More incisive analysis came from this week's Economist, which described America's new aristocracy. The thesis is that "today’s rich increasingly pass on to their children an asset that cannot be frittered away in a few nights at a casino. It is far more useful than wealth, and invulnerable to inheritance tax. It is brains."
This charge hits a lot closer to home, and takes me back to my clerkship days. My judge had 4 clerks. Quickly the consensus arose among the other 3 that I was the least impressive clerk--by which they meant that my background made my attainment of an prestigious appellate court clerkship something more to be expected than exclaimed over.

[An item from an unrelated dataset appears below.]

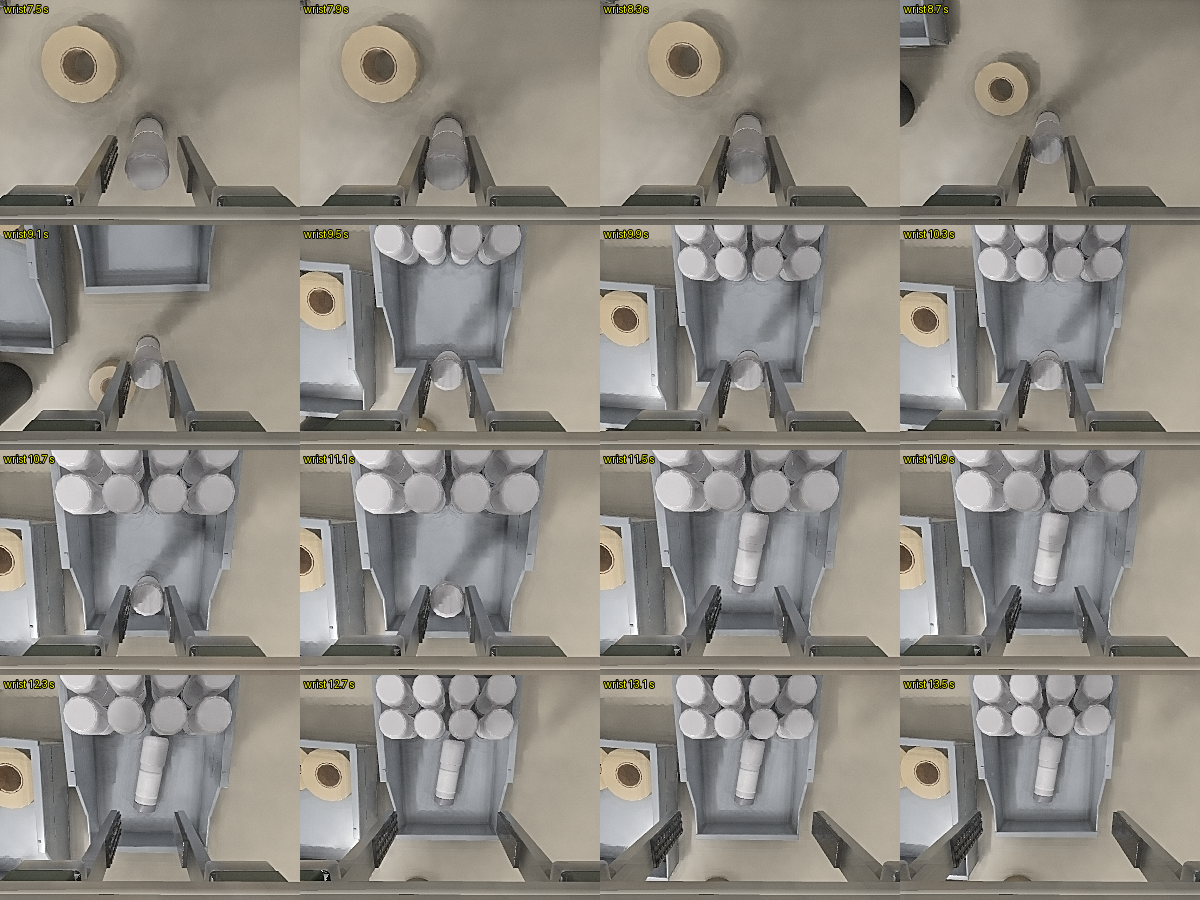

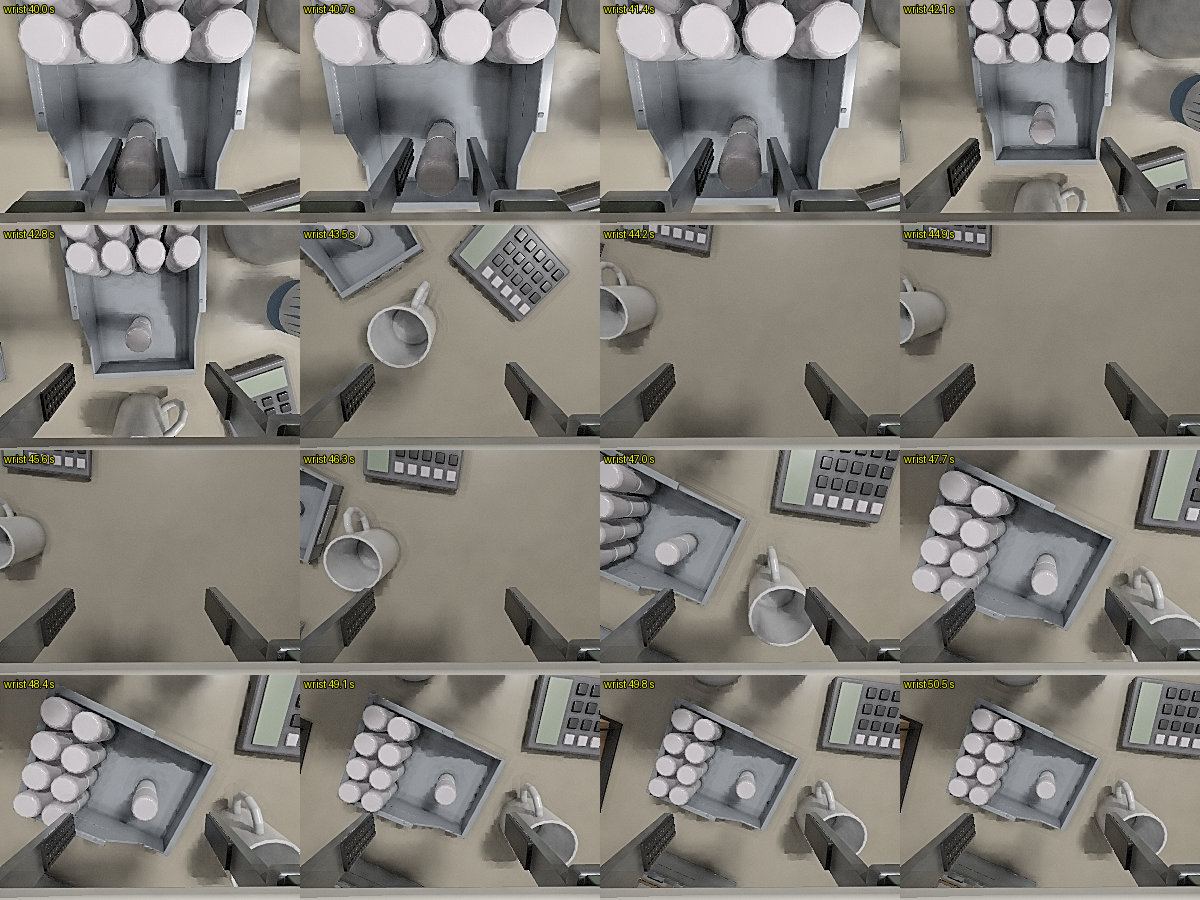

Mind you, my parents were academics who made less money--much less money--than the parents of two of my fellow clerks. But my compatriots vociferously maintained that my parental background, dappled as it was with 2 PhDs, 1 MD, and several MAs, gave me a serious leg up in this particular game. In the end, I conceded that they were right.
Where do I stack up in the new aristocracy? While we may be slumming it at Target with the rest of the common people, we are a two-degree household. Our children go to public schools, but they're good public schools and my oldest girl is on the Athens Area Girls Math Team (no, I'm not kidding and yes, it's awesome). I talk college all the time with my 7 and 4 year old--largely because we live in a college town and drop-offs and pickups involve passing college kids en route to dorm or class. Given all these things, I'm pretty sure they will have leg up in the academic game.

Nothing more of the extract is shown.